Sony seems to be content with having no further investments in the portable gaming market, entirely focused on dominating our living rooms. Part of that effort is virtual reality, a market they currently dominate when it comes to sales, but the company isn’t quite comfortable with their cushy lead. Despite their position as market leader, Sony CEO Andrew House says others need to level the playing field.
In a conversation with Reuters, House confirmed that Sony’s gaming business is headed toward a $1.6 billion financial year through March. A significant chunk of those earnings involves the VR headset, which recently underwent a slight price reduction by including the PlayStation Camera in its bundle, but House recognizes that competition is better for the long term.
“With such a brand new category you want a variety of platforms all doing well to create that rising tide and create the audience,” he says. More competition is good for the consumer, giving them more options and forcing businesses to compete on price and content to make their individual offerings stand out. It’s also better for businesses too, in most situations, because it cultivates a market that lasts a lot longer and remains profitable during its life.
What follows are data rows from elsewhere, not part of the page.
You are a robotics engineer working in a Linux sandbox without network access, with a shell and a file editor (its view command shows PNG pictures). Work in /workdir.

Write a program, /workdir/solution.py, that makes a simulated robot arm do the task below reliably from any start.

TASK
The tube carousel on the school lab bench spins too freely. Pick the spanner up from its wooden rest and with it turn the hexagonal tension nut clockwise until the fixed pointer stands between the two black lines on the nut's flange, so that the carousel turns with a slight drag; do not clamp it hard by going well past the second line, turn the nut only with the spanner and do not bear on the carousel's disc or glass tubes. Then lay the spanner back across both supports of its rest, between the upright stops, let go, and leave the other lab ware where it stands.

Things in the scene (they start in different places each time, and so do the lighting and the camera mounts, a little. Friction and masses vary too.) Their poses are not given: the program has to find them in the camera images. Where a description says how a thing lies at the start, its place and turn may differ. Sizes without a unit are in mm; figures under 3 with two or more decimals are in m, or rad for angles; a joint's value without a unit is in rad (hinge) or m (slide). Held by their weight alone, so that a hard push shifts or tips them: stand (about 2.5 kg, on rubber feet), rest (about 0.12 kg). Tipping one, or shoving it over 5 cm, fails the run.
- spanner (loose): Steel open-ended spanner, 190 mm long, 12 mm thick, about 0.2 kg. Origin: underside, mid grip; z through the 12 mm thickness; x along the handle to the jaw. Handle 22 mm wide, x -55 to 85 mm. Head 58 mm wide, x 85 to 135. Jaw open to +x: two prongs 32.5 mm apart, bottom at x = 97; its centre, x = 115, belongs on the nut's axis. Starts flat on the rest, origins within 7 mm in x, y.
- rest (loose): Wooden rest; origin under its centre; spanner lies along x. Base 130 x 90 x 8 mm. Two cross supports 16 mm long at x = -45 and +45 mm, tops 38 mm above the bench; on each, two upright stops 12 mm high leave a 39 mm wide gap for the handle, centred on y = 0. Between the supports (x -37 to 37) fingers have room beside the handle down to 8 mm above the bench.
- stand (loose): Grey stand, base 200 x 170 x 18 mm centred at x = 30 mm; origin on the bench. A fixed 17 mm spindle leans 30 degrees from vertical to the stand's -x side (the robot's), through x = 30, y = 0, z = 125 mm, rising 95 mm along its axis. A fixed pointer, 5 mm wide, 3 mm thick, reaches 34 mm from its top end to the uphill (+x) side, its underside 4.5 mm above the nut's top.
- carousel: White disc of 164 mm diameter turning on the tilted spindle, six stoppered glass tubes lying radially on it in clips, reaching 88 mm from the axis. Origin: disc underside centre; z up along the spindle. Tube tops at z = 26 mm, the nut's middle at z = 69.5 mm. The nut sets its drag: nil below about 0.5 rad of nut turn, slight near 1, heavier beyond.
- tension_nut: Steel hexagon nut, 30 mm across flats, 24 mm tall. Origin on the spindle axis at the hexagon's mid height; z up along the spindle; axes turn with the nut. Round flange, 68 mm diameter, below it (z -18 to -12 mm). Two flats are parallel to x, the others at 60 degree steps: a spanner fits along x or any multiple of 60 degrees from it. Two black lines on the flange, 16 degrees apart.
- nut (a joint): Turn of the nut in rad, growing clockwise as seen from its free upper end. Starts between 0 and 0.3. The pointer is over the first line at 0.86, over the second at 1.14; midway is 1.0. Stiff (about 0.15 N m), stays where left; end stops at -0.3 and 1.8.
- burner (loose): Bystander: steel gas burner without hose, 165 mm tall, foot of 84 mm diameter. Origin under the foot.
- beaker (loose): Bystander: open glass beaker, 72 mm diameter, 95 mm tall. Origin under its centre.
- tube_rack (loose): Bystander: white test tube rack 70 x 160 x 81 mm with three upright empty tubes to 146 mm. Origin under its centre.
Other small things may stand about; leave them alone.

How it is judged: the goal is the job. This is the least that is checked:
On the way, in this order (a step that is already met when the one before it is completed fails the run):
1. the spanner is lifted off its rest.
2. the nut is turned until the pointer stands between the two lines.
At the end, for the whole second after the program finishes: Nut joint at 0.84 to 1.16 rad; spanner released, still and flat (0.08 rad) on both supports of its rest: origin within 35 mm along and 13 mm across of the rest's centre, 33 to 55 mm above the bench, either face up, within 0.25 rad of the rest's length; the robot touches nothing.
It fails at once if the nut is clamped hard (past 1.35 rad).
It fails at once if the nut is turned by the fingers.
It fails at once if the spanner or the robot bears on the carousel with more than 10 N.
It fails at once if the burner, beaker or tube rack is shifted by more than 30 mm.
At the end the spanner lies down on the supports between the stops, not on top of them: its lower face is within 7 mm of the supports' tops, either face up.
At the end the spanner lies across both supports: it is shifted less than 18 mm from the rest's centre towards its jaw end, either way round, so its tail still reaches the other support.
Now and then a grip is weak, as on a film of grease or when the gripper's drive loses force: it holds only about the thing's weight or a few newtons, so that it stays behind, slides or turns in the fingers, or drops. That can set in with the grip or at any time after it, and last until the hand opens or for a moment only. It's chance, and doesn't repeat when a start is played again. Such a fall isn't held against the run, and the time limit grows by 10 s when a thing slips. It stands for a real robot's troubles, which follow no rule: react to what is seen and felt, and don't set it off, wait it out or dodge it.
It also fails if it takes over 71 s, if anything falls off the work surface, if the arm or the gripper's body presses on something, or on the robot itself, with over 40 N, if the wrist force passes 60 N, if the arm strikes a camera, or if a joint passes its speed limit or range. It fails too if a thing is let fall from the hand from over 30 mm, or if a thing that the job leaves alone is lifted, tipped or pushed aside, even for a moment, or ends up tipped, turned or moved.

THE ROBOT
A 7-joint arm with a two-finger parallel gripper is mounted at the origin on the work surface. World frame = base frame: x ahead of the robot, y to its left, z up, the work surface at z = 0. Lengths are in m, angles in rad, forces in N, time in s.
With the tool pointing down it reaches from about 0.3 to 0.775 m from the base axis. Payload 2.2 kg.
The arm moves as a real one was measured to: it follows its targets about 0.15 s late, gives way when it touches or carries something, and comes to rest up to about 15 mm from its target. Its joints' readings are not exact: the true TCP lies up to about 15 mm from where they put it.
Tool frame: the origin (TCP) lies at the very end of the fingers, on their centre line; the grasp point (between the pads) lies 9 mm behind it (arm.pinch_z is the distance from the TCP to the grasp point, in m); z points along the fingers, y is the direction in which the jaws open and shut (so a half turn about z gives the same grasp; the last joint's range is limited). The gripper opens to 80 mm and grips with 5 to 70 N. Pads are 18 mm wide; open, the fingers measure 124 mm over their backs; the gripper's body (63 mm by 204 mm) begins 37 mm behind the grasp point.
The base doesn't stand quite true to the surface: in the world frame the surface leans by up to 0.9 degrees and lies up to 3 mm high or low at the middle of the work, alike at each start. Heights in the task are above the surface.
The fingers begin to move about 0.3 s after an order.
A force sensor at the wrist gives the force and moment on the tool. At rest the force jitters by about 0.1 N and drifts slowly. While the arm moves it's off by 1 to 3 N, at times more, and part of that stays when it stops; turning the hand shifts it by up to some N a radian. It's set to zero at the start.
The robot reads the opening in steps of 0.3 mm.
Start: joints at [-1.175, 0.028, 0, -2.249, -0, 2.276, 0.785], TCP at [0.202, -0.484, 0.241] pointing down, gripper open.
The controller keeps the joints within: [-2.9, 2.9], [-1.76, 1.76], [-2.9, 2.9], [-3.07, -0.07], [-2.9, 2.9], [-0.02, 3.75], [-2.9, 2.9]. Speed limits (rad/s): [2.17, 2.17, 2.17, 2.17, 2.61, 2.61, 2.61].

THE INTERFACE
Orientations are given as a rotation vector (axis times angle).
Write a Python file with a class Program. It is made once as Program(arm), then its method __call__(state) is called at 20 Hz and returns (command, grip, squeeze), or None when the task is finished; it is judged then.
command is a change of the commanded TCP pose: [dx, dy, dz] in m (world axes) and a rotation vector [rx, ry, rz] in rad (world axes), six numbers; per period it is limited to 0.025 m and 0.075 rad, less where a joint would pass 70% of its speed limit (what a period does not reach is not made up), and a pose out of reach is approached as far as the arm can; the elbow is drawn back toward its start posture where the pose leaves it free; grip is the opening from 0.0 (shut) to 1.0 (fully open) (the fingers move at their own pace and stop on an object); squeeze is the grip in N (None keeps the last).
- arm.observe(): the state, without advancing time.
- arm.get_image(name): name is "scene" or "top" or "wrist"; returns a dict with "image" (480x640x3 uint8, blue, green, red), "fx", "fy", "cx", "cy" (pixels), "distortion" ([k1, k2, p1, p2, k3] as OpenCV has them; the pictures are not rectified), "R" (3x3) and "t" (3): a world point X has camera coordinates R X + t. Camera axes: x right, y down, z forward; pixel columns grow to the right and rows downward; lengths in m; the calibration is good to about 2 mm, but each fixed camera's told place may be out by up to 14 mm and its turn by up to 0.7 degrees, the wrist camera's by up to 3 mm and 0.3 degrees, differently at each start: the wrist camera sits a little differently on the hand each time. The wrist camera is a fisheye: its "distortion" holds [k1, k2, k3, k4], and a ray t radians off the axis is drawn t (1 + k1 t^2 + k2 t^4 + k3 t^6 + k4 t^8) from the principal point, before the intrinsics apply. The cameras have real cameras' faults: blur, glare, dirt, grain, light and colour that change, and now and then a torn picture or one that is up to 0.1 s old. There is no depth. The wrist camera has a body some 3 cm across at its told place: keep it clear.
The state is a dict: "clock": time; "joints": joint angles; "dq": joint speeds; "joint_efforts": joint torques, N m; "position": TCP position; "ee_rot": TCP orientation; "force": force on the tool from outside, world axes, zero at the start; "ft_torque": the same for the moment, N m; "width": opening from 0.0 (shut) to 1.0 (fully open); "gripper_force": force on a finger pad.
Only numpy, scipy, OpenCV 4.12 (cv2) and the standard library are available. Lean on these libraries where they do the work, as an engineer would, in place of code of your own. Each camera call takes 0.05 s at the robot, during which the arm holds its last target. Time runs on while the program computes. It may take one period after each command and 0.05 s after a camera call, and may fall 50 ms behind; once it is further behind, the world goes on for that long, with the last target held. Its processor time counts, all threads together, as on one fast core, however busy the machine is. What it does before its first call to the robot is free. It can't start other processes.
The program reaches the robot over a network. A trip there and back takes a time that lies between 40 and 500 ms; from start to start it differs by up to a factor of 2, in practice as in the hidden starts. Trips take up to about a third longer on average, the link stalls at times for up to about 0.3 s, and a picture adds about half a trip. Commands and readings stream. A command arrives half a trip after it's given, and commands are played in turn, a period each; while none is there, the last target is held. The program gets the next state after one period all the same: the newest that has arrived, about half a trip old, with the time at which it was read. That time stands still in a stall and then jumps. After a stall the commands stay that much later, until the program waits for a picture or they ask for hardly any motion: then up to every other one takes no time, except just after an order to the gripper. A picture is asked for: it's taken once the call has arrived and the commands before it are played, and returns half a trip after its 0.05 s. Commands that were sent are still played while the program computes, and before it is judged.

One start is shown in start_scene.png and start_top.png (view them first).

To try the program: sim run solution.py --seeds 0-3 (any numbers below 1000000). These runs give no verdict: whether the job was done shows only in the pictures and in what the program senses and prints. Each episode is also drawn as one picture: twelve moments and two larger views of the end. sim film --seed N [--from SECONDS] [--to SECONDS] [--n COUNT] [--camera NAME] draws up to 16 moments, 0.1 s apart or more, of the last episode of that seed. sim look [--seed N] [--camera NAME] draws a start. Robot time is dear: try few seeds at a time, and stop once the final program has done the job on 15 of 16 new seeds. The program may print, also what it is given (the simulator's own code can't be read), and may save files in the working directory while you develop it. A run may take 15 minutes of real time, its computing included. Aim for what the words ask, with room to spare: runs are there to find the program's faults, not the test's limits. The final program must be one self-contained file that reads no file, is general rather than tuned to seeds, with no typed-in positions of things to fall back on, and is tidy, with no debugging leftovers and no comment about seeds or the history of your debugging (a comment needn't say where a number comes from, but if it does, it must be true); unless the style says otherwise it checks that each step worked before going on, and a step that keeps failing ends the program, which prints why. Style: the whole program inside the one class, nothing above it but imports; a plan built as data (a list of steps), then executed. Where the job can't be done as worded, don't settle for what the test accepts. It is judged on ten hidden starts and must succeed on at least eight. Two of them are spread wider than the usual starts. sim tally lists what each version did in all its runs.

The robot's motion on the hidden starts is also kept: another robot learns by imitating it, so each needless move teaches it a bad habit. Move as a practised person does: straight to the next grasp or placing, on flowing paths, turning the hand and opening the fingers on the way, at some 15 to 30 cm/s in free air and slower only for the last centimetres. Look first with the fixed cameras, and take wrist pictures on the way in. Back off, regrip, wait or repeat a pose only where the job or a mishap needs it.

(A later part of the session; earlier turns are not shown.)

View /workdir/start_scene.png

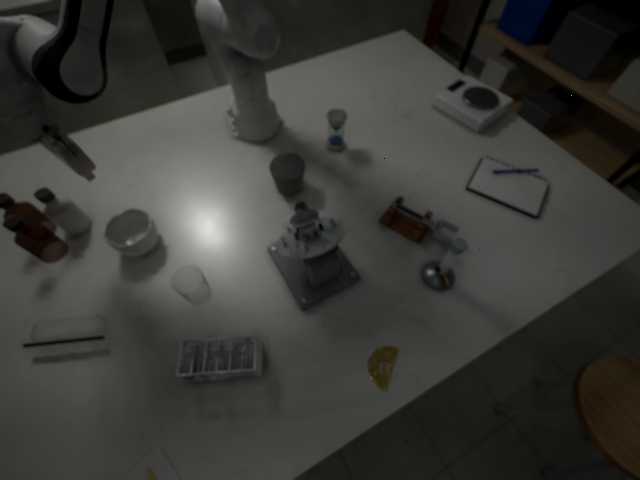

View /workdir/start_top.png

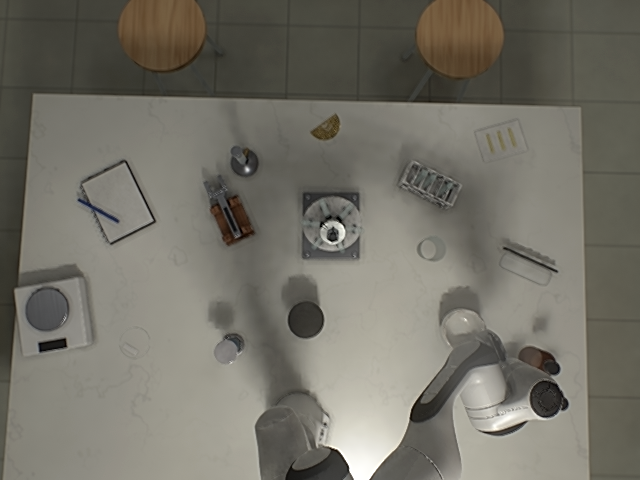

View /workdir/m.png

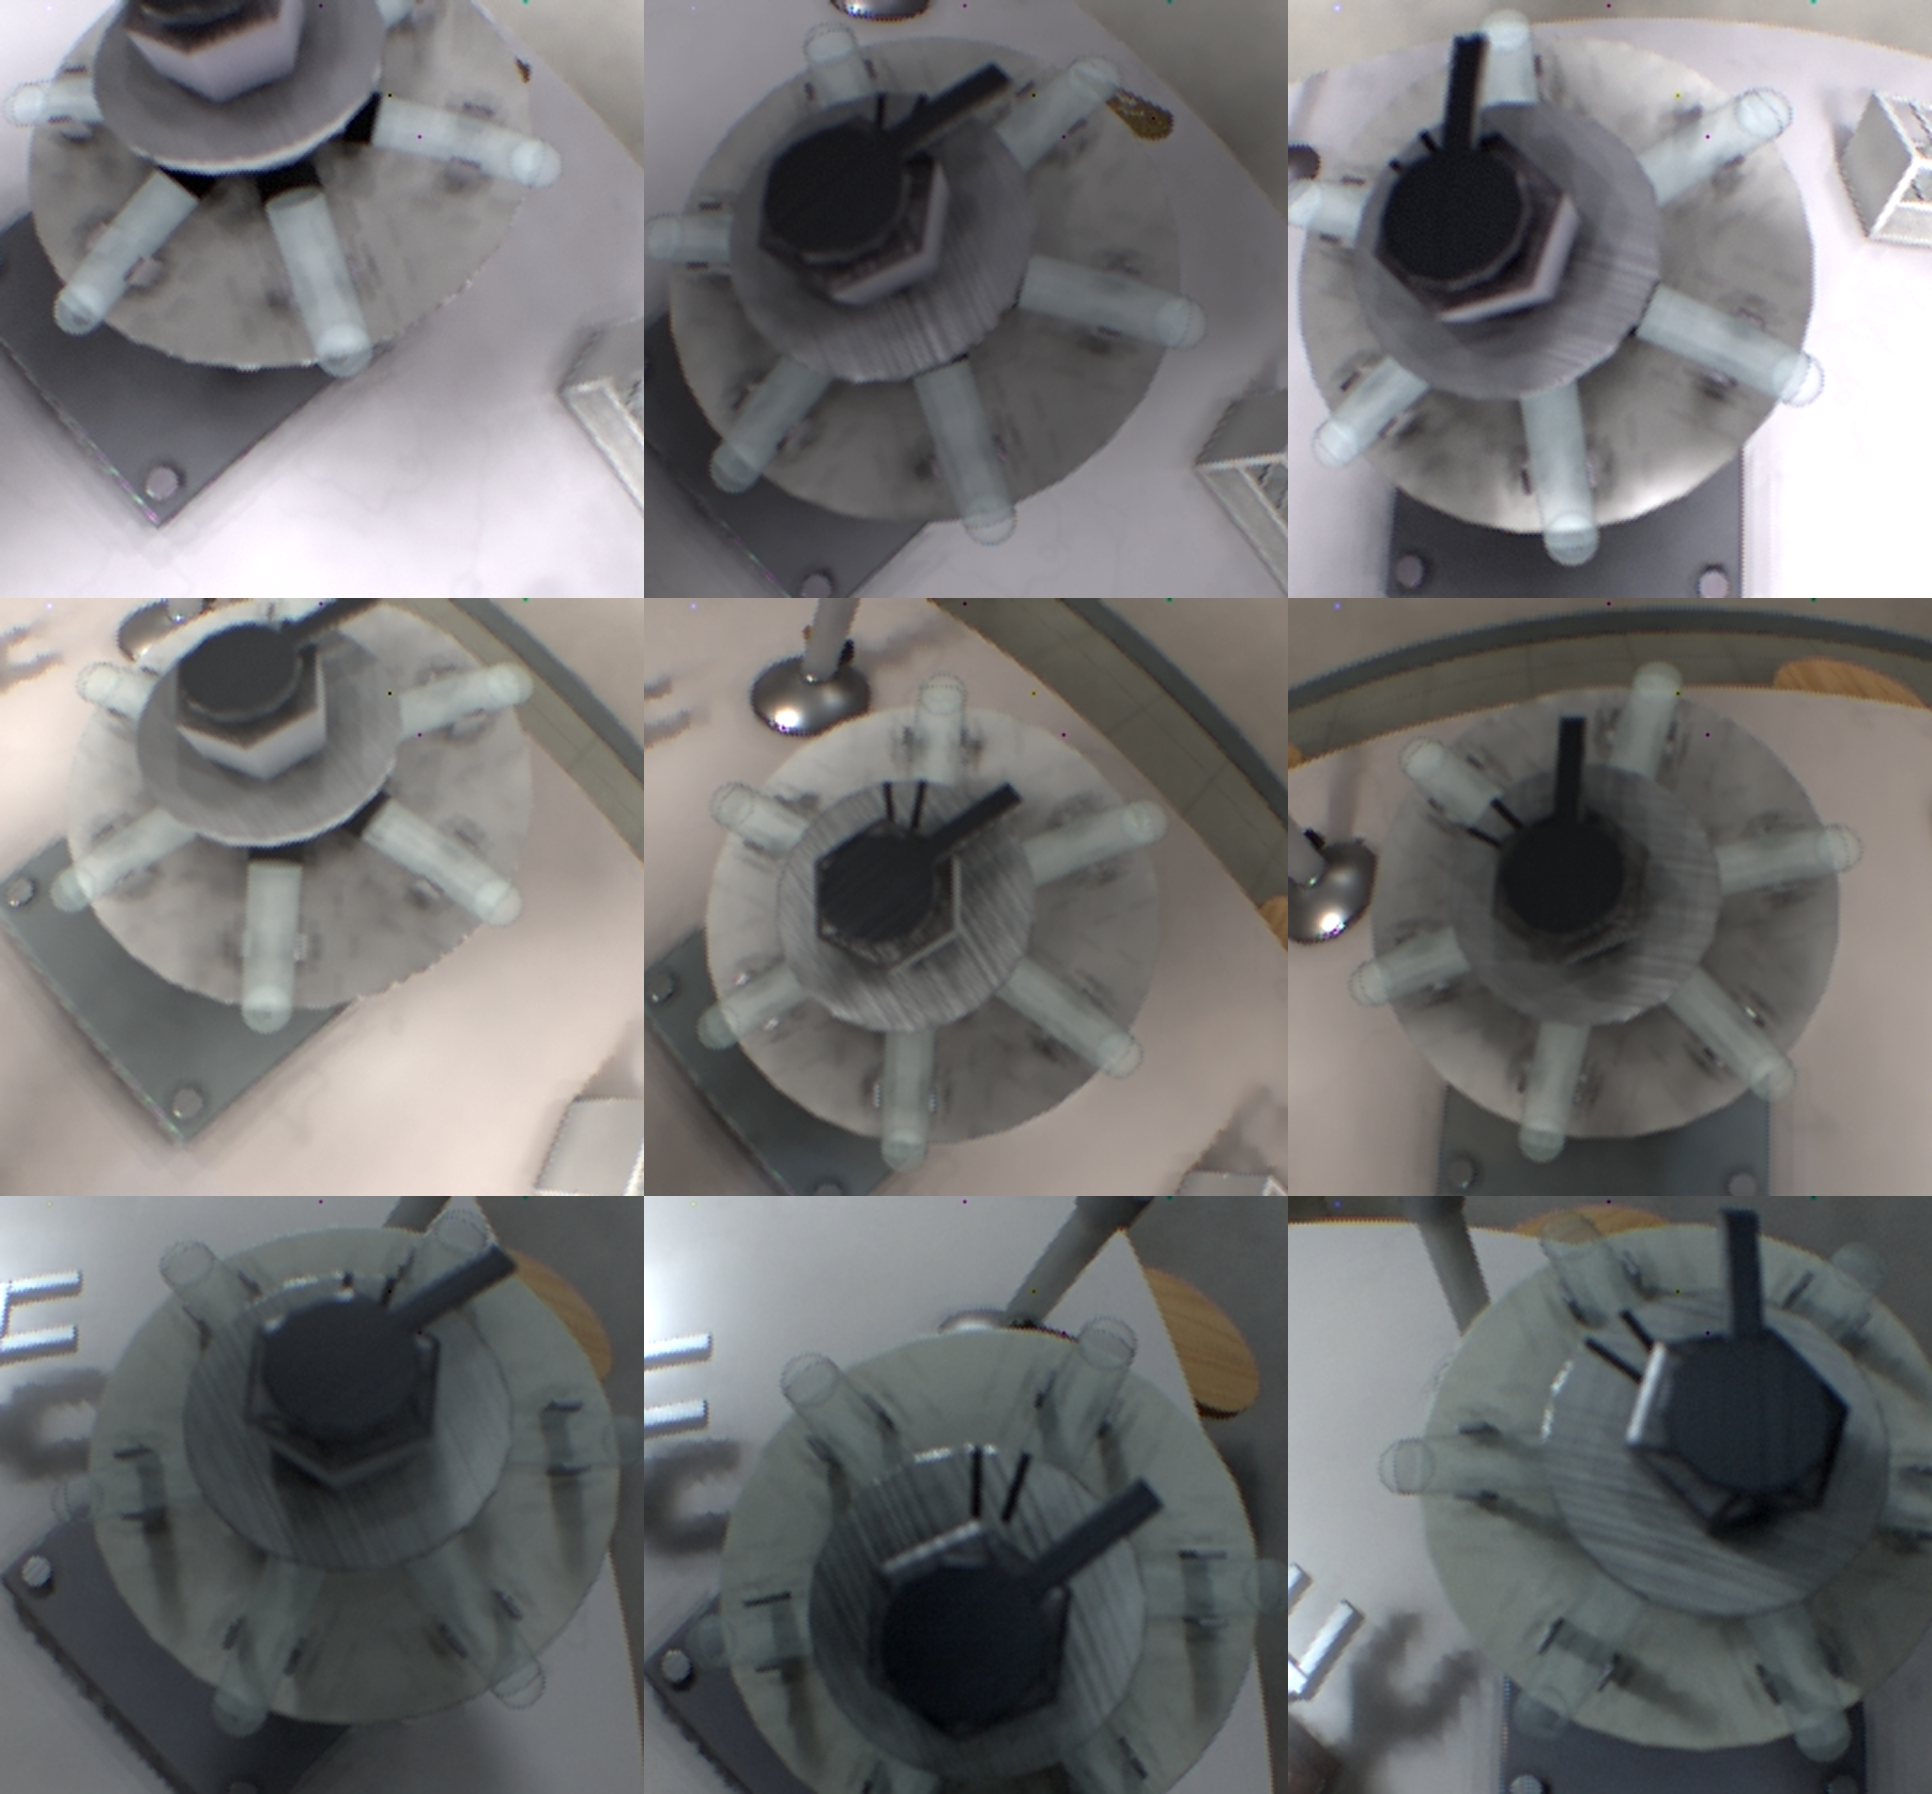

Sony could see a bit of competition from Microsoft’s upcoming line of Mixed Reality headsets from Acer, Lenovo, Dell, HP, and potentially Samsung, but we have no idea if these devices will be able to provide an experience that comes close to what PS VR, HTC Vive, or Oculus Rift provide. That being said, Vive and Rift are likely the competitors Sony hopes and/or expects will close the gap either with current VR headset iterations or new devices in the near future. The PS VR doesn't provide the complete experiences that the Vive and Rift are capable of reaching, but it benefits greatly from the simplicity of adding it to their install base of over 60 million PS4s. We’ll all just have to wait and see how things level out.